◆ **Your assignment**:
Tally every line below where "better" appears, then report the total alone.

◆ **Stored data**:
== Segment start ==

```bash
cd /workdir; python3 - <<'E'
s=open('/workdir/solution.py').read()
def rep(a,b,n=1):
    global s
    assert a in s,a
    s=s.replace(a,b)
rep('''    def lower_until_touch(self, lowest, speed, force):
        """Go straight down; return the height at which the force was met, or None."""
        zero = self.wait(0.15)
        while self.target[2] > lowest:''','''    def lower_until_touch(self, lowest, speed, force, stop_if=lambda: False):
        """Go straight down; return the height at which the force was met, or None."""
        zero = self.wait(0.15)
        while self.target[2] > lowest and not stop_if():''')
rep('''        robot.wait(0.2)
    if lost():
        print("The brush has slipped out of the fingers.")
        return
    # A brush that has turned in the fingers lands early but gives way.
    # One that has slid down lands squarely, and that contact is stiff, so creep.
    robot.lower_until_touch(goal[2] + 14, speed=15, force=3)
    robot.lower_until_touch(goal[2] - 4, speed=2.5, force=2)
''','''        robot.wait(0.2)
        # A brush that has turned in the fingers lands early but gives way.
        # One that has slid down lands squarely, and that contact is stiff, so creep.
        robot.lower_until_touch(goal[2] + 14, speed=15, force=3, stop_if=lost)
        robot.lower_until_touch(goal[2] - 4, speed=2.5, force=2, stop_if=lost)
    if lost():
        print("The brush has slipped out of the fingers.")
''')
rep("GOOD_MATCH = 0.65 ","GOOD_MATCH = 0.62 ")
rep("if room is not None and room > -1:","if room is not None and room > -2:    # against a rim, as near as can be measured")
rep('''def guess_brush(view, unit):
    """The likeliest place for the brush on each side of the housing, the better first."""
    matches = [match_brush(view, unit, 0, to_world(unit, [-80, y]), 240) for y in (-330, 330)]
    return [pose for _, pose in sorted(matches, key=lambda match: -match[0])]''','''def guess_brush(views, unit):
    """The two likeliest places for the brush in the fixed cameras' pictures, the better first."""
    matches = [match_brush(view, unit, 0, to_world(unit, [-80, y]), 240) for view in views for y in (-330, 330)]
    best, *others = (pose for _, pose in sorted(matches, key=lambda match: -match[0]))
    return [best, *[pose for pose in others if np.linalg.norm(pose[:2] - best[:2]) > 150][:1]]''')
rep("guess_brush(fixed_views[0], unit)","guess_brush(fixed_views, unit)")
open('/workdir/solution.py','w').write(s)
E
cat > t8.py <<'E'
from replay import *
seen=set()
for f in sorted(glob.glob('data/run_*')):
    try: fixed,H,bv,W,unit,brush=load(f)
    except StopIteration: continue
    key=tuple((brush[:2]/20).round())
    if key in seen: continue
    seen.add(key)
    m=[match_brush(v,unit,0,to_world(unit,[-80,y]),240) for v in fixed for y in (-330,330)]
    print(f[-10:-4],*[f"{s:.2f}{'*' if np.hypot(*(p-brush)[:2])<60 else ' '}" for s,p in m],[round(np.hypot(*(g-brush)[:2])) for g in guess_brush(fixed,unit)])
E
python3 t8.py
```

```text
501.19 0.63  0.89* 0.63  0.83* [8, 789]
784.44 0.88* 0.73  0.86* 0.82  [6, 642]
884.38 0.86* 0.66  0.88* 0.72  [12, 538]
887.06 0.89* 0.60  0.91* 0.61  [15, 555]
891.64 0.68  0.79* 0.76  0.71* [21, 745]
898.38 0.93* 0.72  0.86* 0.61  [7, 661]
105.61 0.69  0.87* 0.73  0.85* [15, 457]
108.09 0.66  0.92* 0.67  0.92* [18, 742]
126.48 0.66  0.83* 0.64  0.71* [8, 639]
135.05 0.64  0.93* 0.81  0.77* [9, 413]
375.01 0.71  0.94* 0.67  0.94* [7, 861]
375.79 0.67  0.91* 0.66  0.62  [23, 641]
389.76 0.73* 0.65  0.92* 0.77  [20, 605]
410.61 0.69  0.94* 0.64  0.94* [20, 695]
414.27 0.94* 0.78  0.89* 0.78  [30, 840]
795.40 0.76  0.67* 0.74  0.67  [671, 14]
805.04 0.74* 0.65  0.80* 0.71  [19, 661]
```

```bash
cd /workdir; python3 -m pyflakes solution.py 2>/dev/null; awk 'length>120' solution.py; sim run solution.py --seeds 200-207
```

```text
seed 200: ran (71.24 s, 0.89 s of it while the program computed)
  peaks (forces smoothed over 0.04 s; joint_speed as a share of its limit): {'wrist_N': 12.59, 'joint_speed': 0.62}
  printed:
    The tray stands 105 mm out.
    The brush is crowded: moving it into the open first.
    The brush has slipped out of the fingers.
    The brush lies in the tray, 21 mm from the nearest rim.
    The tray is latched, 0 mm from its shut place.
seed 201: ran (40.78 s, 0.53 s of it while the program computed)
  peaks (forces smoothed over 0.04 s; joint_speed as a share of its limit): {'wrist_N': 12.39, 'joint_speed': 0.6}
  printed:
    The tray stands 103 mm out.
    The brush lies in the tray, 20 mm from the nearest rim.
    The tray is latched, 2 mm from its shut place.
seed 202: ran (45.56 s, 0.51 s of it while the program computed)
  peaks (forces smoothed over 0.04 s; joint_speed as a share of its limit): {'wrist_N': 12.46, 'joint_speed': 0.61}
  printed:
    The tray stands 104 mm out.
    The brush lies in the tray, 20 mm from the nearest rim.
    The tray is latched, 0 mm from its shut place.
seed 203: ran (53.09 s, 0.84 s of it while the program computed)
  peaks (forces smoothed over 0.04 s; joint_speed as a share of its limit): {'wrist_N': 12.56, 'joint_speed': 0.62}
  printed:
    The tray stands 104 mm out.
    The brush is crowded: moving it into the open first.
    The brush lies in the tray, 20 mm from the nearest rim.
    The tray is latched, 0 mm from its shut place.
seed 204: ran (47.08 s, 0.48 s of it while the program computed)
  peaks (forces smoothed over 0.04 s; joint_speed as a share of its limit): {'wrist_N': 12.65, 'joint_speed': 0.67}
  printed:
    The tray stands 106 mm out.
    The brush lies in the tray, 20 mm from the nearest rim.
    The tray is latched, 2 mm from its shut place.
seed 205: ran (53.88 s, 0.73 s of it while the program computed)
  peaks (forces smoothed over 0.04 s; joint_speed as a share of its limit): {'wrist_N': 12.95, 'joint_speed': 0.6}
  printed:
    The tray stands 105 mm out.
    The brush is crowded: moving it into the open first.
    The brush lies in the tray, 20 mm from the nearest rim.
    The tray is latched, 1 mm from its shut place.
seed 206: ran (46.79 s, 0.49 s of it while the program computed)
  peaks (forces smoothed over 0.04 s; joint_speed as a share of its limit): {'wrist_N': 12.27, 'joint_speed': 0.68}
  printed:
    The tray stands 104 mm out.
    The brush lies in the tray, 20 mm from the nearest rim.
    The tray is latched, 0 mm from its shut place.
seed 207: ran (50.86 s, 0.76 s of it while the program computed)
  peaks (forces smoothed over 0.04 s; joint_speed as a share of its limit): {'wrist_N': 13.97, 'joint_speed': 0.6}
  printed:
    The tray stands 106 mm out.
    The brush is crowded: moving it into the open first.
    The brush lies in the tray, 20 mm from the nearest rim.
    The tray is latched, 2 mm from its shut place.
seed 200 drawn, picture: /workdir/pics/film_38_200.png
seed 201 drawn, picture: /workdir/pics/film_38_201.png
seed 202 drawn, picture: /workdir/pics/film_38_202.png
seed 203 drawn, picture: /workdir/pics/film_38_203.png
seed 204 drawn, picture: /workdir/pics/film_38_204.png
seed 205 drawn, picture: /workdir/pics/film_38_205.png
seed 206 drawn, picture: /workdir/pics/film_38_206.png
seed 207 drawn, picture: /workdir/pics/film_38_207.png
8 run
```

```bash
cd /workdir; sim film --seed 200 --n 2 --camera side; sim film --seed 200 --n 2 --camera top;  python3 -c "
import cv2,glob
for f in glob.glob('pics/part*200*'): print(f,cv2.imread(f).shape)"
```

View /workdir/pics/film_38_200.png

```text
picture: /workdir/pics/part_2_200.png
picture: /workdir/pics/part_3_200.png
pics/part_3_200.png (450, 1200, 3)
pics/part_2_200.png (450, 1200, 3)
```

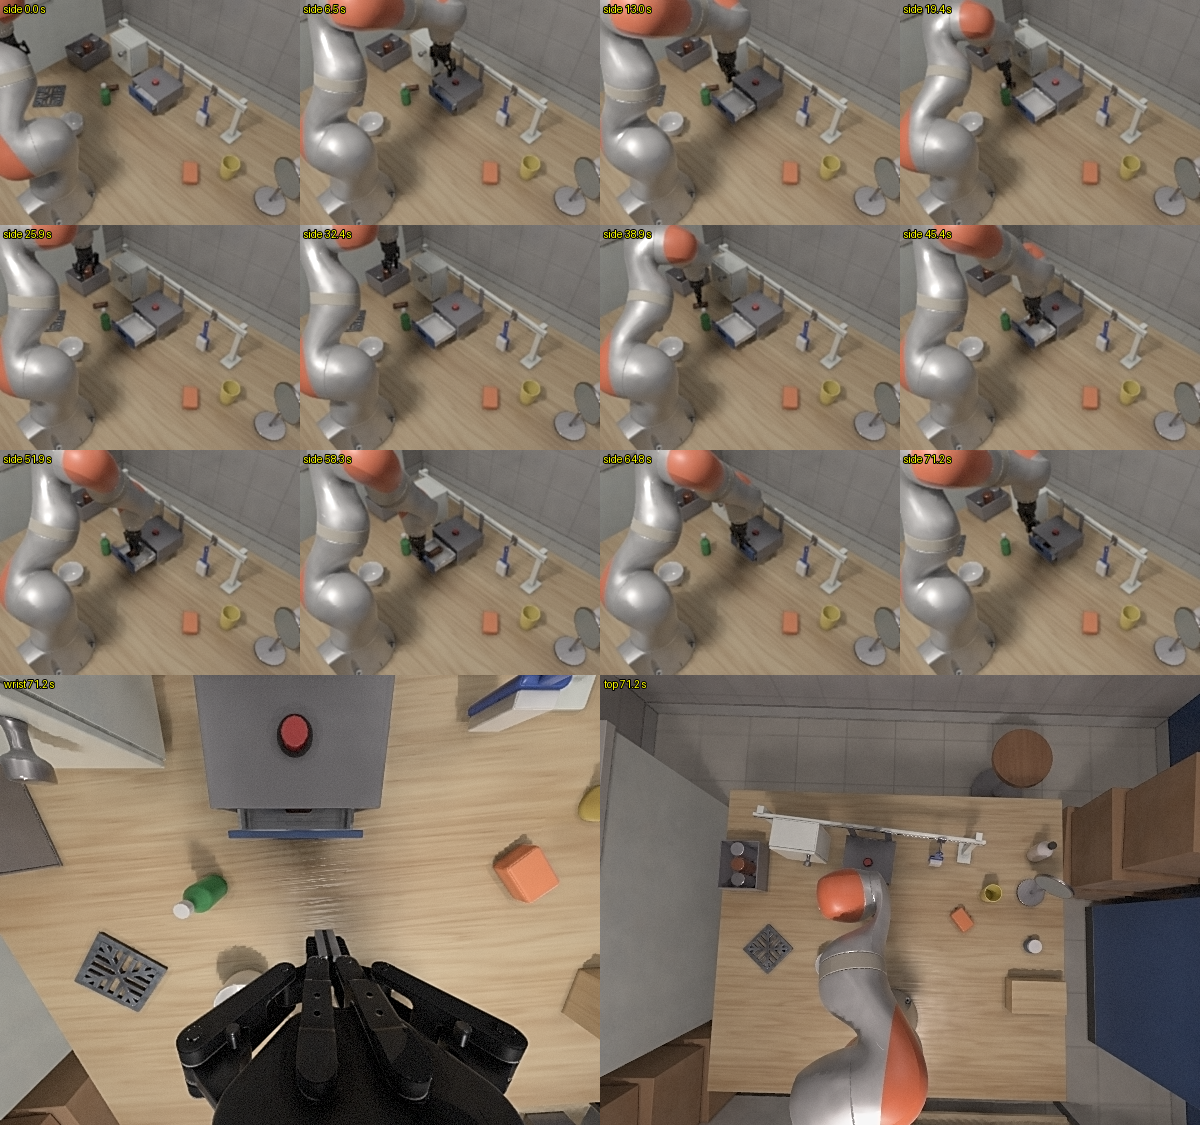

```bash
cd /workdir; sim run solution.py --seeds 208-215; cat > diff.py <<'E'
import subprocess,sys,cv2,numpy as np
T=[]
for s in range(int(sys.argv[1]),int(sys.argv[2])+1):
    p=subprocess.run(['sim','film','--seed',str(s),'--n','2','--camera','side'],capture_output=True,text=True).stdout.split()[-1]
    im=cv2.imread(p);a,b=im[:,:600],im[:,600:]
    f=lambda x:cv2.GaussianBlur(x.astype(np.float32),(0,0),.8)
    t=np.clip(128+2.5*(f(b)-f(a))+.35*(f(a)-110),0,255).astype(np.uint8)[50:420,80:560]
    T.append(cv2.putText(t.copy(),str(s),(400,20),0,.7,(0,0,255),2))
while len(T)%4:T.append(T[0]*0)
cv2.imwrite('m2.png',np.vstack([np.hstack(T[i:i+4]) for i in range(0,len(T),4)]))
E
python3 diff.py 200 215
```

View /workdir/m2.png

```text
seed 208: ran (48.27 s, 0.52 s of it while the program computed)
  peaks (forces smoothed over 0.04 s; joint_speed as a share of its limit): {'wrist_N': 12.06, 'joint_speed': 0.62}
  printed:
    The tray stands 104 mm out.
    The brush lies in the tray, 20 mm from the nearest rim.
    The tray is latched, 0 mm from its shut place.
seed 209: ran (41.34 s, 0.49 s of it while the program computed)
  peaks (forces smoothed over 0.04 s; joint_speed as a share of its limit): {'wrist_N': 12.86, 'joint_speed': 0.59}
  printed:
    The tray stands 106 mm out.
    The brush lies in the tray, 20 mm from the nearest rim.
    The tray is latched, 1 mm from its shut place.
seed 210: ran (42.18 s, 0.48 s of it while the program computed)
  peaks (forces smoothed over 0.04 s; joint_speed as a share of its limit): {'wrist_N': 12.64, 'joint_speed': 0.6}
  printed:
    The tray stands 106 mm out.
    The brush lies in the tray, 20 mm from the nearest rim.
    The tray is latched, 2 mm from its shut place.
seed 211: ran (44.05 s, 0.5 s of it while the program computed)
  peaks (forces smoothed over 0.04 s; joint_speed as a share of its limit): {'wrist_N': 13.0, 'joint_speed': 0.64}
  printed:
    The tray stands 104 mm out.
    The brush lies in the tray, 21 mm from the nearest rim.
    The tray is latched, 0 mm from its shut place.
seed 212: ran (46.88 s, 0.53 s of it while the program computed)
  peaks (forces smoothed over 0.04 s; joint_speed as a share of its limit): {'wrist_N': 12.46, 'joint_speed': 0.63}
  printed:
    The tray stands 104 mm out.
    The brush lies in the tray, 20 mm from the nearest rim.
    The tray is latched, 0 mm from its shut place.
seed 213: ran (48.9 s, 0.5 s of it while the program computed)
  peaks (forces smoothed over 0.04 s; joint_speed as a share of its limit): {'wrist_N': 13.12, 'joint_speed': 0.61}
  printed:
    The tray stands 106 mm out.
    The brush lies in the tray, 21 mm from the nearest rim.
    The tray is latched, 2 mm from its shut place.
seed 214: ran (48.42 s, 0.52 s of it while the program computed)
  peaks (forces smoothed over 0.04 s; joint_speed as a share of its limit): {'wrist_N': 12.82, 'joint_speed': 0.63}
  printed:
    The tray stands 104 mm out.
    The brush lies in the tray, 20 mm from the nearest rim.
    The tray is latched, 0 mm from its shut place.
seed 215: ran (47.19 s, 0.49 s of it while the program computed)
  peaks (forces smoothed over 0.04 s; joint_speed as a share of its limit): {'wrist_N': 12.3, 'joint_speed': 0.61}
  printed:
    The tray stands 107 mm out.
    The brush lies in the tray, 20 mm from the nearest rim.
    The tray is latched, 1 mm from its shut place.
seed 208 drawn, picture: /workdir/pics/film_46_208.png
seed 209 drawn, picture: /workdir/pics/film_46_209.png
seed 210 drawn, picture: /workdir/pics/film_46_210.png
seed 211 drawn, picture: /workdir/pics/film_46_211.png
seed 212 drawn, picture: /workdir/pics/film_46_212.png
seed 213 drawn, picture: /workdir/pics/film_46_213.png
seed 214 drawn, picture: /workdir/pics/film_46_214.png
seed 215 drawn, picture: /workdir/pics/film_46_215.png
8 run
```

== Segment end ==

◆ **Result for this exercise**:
2